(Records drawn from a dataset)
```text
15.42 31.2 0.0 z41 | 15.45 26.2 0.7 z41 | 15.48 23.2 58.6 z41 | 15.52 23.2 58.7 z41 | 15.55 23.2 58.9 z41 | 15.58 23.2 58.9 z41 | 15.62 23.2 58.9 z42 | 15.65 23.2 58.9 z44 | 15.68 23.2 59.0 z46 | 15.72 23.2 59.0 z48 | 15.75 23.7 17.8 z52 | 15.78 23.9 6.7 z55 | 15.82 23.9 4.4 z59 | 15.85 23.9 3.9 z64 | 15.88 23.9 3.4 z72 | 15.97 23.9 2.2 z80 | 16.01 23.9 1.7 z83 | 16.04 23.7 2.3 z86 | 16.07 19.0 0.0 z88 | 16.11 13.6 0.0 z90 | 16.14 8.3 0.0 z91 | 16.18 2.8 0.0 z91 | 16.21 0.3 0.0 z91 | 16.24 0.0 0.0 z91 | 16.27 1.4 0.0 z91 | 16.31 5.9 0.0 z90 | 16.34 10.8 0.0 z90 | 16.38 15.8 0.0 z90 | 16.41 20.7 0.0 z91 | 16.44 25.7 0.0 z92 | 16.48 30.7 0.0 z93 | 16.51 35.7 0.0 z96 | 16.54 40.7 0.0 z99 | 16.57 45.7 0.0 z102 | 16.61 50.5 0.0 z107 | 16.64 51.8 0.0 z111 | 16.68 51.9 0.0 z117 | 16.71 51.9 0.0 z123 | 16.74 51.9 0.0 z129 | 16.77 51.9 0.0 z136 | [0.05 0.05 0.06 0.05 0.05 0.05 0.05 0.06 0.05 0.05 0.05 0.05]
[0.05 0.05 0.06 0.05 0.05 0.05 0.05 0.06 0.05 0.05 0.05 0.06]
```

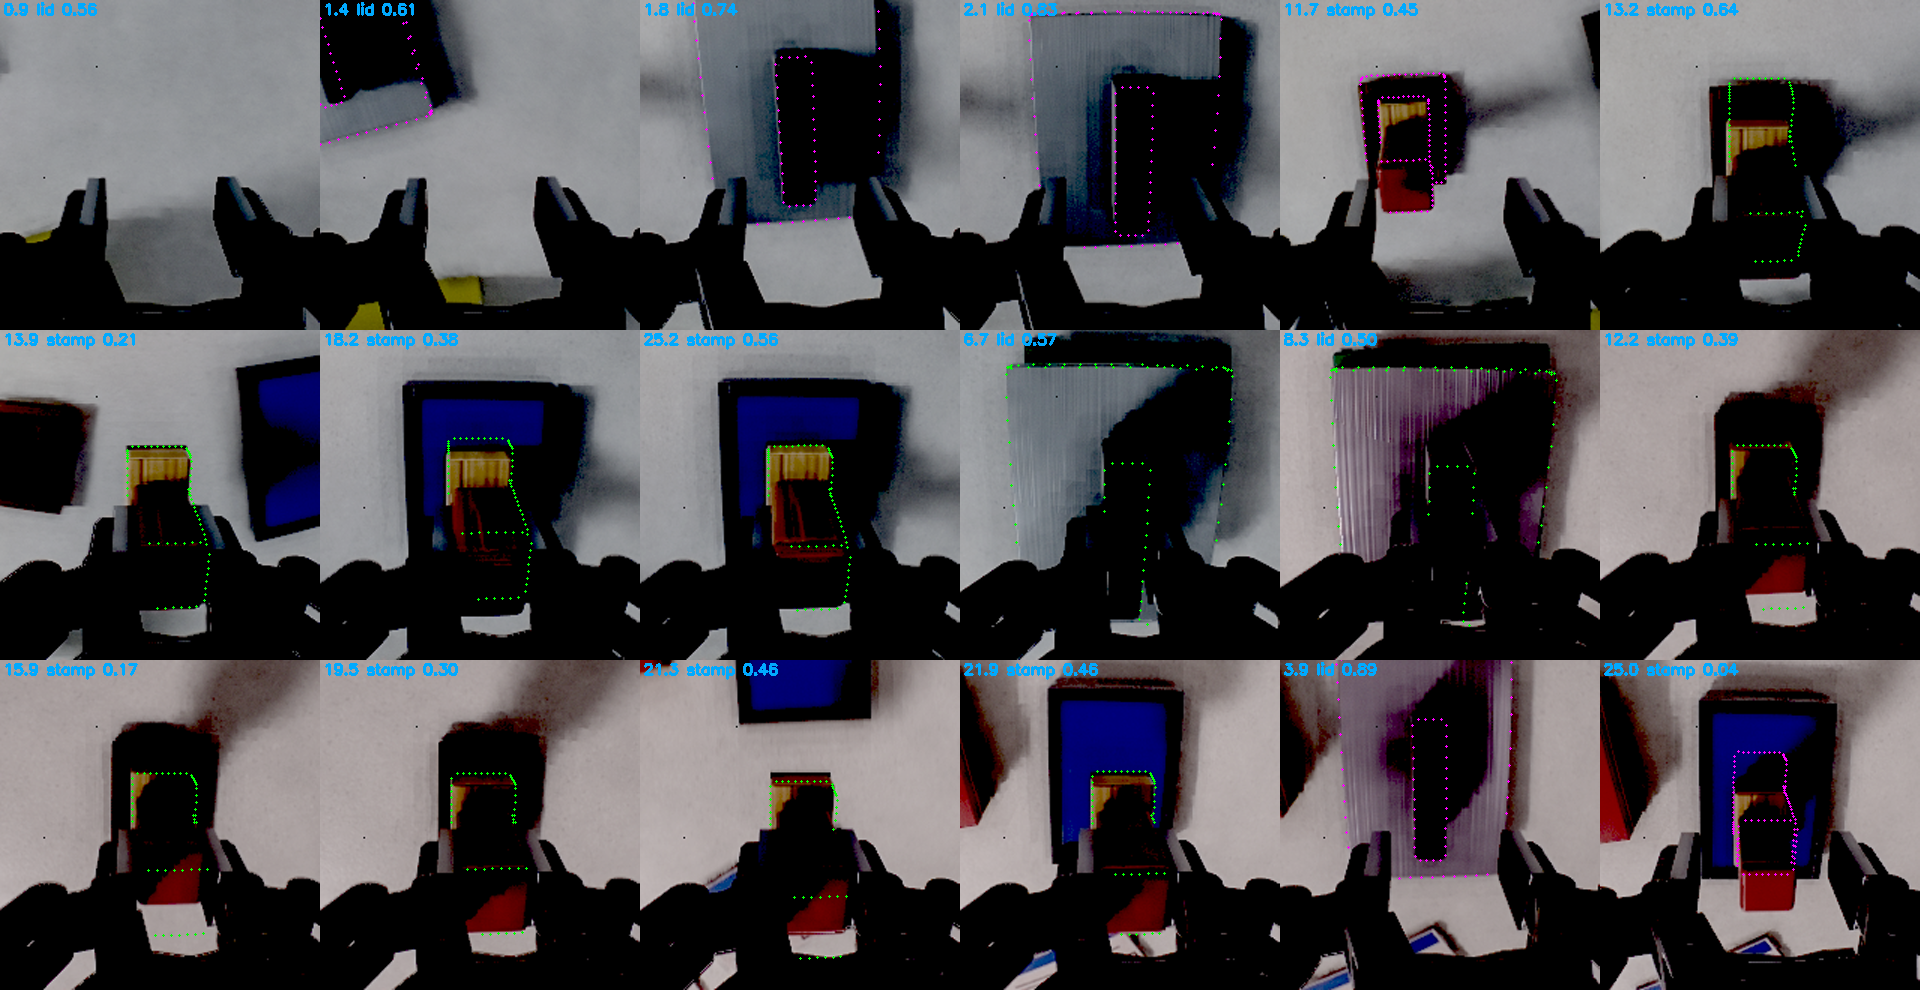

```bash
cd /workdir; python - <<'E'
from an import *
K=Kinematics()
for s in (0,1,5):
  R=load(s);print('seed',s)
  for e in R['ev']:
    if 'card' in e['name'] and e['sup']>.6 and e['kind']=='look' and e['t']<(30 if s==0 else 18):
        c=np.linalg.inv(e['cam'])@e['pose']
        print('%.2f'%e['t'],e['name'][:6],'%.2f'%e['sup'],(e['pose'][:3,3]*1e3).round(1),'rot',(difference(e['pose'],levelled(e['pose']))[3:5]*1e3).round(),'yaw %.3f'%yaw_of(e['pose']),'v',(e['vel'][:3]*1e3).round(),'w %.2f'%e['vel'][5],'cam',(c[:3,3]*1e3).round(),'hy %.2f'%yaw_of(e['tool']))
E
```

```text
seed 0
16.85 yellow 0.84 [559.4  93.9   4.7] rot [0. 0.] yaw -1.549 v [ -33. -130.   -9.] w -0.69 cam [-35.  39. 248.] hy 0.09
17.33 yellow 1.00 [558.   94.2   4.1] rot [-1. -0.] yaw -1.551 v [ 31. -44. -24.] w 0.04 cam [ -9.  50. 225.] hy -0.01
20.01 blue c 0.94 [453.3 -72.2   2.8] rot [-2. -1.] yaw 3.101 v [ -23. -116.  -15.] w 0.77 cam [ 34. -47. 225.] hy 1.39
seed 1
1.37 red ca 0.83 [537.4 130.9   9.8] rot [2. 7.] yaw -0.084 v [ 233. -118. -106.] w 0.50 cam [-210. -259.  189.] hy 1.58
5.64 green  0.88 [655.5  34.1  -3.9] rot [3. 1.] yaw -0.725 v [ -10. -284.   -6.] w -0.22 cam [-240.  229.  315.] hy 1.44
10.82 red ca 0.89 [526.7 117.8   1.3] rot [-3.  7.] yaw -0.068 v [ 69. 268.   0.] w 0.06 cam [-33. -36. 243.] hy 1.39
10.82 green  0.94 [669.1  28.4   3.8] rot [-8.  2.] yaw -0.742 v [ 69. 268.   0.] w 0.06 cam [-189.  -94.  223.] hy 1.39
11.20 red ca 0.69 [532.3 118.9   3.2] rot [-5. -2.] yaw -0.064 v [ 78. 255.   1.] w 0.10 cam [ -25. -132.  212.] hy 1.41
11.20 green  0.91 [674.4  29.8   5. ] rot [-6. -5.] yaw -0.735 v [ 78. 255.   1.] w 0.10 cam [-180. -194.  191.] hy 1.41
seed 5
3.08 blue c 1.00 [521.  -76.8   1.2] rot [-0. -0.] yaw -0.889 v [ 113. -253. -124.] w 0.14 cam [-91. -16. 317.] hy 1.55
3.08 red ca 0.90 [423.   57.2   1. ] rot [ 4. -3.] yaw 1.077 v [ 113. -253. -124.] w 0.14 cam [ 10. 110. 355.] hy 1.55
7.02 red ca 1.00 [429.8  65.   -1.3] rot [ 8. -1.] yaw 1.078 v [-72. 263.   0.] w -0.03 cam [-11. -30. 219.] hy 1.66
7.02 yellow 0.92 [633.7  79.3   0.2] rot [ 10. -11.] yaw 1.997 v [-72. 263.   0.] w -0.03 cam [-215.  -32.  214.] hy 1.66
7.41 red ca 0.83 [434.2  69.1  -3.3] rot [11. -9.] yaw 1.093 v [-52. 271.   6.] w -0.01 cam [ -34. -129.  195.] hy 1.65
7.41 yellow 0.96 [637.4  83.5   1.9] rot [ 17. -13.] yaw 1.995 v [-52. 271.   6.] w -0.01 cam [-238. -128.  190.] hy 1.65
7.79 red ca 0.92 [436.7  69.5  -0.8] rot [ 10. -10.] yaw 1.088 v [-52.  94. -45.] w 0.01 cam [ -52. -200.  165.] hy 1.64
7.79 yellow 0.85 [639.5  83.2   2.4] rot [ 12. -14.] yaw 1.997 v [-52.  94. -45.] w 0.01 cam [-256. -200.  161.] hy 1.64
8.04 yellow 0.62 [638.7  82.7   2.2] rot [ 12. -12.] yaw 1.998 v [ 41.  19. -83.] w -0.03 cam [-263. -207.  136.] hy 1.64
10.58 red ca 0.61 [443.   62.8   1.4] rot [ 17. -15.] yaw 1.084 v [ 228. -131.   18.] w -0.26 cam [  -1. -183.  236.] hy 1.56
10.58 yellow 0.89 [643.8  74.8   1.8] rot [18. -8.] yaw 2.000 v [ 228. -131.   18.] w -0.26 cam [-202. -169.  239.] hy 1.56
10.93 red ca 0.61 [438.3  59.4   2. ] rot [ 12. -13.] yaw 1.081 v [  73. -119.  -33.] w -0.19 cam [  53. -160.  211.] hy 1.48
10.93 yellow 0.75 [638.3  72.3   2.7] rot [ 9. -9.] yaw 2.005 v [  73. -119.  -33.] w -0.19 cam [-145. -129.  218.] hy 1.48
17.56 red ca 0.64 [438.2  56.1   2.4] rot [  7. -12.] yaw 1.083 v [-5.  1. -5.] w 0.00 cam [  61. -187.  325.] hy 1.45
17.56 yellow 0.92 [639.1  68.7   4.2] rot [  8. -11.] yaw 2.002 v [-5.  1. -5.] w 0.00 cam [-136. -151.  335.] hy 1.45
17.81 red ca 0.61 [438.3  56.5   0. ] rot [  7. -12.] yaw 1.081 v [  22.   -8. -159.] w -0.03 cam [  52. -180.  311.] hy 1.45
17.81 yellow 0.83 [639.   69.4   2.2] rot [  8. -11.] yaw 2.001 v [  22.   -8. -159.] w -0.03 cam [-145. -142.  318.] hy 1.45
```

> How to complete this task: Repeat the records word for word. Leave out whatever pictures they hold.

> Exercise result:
```text
15.42 31.2 0.0 z41 | 15.45 26.2 0.7 z41 | 15.48 23.2 58.6 z41 | 15.52 23.2 58.7 z41 | 15.55 23.2 58.9 z41 | 15.58 23.2 58.9 z41 | 15.62 23.2 58.9 z42 | 15.65 23.2 58.9 z44 | 15.68 23.2 59.0 z46 | 15.72 23.2 59.0 z48 | 15.75 23.7 17.8 z52 | 15.78 23.9 6.7 z55 | 15.82 23.9 4.4 z59 | 15.85 23.9 3.9 z64 | 15.88 23.9 3.4 z72 | 15.97 23.9 2.2 z80 | 16.01 23.9 1.7 z83 | 16.04 23.7 2.3 z86 | 16.07 19.0 0.0 z88 | 16.11 13.6 0.0 z90 | 16.14 8.3 0.0 z91 | 16.18 2.8 0.0 z91 | 16.21 0.3 0.0 z91 | 16.24 0.0 0.0 z91 | 16.27 1.4 0.0 z91 | 16.31 5.9 0.0 z90 | 16.34 10.8 0.0 z90 | 16.38 15.8 0.0 z90 | 16.41 20.7 0.0 z91 | 16.44 25.7 0.0 z92 | 16.48 30.7 0.0 z93 | 16.51 35.7 0.0 z96 | 16.54 40.7 0.0 z99 | 16.57 45.7 0.0 z102 | 16.61 50.5 0.0 z107 | 16.64 51.8 0.0 z111 | 16.68 51.9 0.0 z117 | 16.71 51.9 0.0 z123 | 16.74 51.9 0.0 z129 | 16.77 51.9 0.0 z136 | [0.05 0.05 0.06 0.05 0.05 0.05 0.05 0.06 0.05 0.05 0.05 0.05]
[0.05 0.05 0.06 0.05 0.05 0.05 0.05 0.06 0.05 0.05 0.05 0.06]
```


```bash
cd /workdir; python - <<'E'
from an import *
K=Kinematics()
for s in (0,1,5):
  R=load(s);print('seed',s)
  for e in R['ev']:
    if 'card' in e['name'] and e['sup']>.6 and e['kind']=='look' and e['t']<(30 if s==0 else 18):
        c=np.linalg.inv(e['cam'])@e['pose']
        print('%.2f'%e['t'],e['name'][:6],'%.2f'%e['sup'],(e['pose'][:3,3]*1e3).round(1),'rot',(difference(e['pose'],levelled(e['pose']))[3:5]*1e3).round(),'yaw %.3f'%yaw_of(e['pose']),'v',(e['vel'][:3]*1e3).round(),'w %.2f'%e['vel'][5],'cam',(c[:3,3]*1e3).round(),'hy %.2f'%yaw_of(e['tool']))
E
```

```text
seed 0
16.85 yellow 0.84 [559.4  93.9   4.7] rot [0. 0.] yaw -1.549 v [ -33. -130.   -9.] w -0.69 cam [-35.  39. 248.] hy 0.09
17.33 yellow 1.00 [558.   94.2   4.1] rot [-1. -0.] yaw -1.551 v [ 31. -44. -24.] w 0.04 cam [ -9.  50. 225.] hy -0.01
20.01 blue c 0.94 [453.3 -72.2   2.8] rot [-2. -1.] yaw 3.101 v [ -23. -116.  -15.] w 0.77 cam [ 34. -47. 225.] hy 1.39
seed 1
1.37 red ca 0.83 [537.4 130.9   9.8] rot [2. 7.] yaw -0.084 v [ 233. -118. -106.] w 0.50 cam [-210. -259.  189.] hy 1.58
5.64 green  0.88 [655.5  34.1  -3.9] rot [3. 1.] yaw -0.725 v [ -10. -284.   -6.] w -0.22 cam [-240.  229.  315.] hy 1.44
10.82 red ca 0.89 [526.7 117.8   1.3] rot [-3.  7.] yaw -0.068 v [ 69. 268.   0.] w 0.06 cam [-33. -36. 243.] hy 1.39
10.82 green  0.94 [669.1  28.4   3.8] rot [-8.  2.] yaw -0.742 v [ 69. 268.   0.] w 0.06 cam [-189.  -94.  223.] hy 1.39
11.20 red ca 0.69 [532.3 118.9   3.2] rot [-5. -2.] yaw -0.064 v [ 78. 255.   1.] w 0.10 cam [ -25. -132.  212.] hy 1.41
11.20 green  0.91 [674.4  29.8   5. ] rot [-6. -5.] yaw -0.735 v [ 78. 255.   1.] w 0.10 cam [-180. -194.  191.] hy 1.41
seed 5
3.08 blue c 1.00 [521.  -76.8   1.2] rot [-0. -0.] yaw -0.889 v [ 113. -253. -124.] w 0.14 cam [-91. -16. 317.] hy 1.55
3.08 red ca 0.90 [423.   57.2   1. ] rot [ 4. -3.] yaw 1.077 v [ 113. -253. -124.] w 0.14 cam [ 10. 110. 355.] hy 1.55
7.02 red ca 1.00 [429.8  65.   -1.3] rot [ 8. -1.] yaw 1.078 v [-72. 263.   0.] w -0.03 cam [-11. -30. 219.] hy 1.66
7.02 yellow 0.92 [633.7  79.3   0.2] rot [ 10. -11.] yaw 1.997 v [-72. 263.   0.] w -0.03 cam [-215.  -32.  214.] hy 1.66
7.41 red ca 0.83 [434.2  69.1  -3.3] rot [11. -9.] yaw 1.093 v [-52. 271.   6.] w -0.01 cam [ -34. -129.  195.] hy 1.65
7.41 yellow 0.96 [637.4  83.5   1.9] rot [ 17. -13.] yaw 1.995 v [-52. 271.   6.] w -0.01 cam [-238. -128.  190.] hy 1.65
7.79 red ca 0.92 [436.7  69.5  -0.8] rot [ 10. -10.] yaw 1.088 v [-52.  94. -45.] w 0.01 cam [ -52. -200.  165.] hy 1.64
7.79 yellow 0.85 [639.5  83.2   2.4] rot [ 12. -14.] yaw 1.997 v [-52.  94. -45.] w 0.01 cam [-256. -200.  161.] hy 1.64
8.04 yellow 0.62 [638.7  82.7   2.2] rot [ 12. -12.] yaw 1.998 v [ 41.  19. -83.] w -0.03 cam [-263. -207.  136.] hy 1.64
10.58 red ca 0.61 [443.   62.8   1.4] rot [ 17. -15.] yaw 1.084 v [ 228. -131.   18.] w -0.26 cam [  -1. -183.  236.] hy 1.56
10.58 yellow 0.89 [643.8  74.8   1.8] rot [18. -8.] yaw 2.000 v [ 228. -131.   18.] w -0.26 cam [-202. -169.  239.] hy 1.56
10.93 red ca 0.61 [438.3  59.4   2. ] rot [ 12. -13.] yaw 1.081 v [  73. -119.  -33.] w -0.19 cam [  53. -160.  211.] hy 1.48
10.93 yellow 0.75 [638.3  72.3   2.7] rot [ 9. -9.] yaw 2.005 v [  73. -119.  -33.] w -0.19 cam [-145. -129.  218.] hy 1.48
17.56 red ca 0.64 [438.2  56.1   2.4] rot [  7. -12.] yaw 1.083 v [-5.  1. -5.] w 0.00 cam [  61. -187.  325.] hy 1.45
17.56 yellow 0.92 [639.1  68.7   4.2] rot [  8. -11.] yaw 2.002 v [-5.  1. -5.] w 0.00 cam [-136. -151.  335.] hy 1.45
17.81 red ca 0.61 [438.3  56.5   0. ] rot [  7. -12.] yaw 1.081 v [  22.   -8. -159.] w -0.03 cam [  52. -180.  311.] hy 1.45
17.81 yellow 0.83 [639.   69.4   2.2] rot [  8. -11.] yaw 2.001 v [  22.   -8. -159.] w -0.03 cam [-145. -142.  318.] hy 1.45
```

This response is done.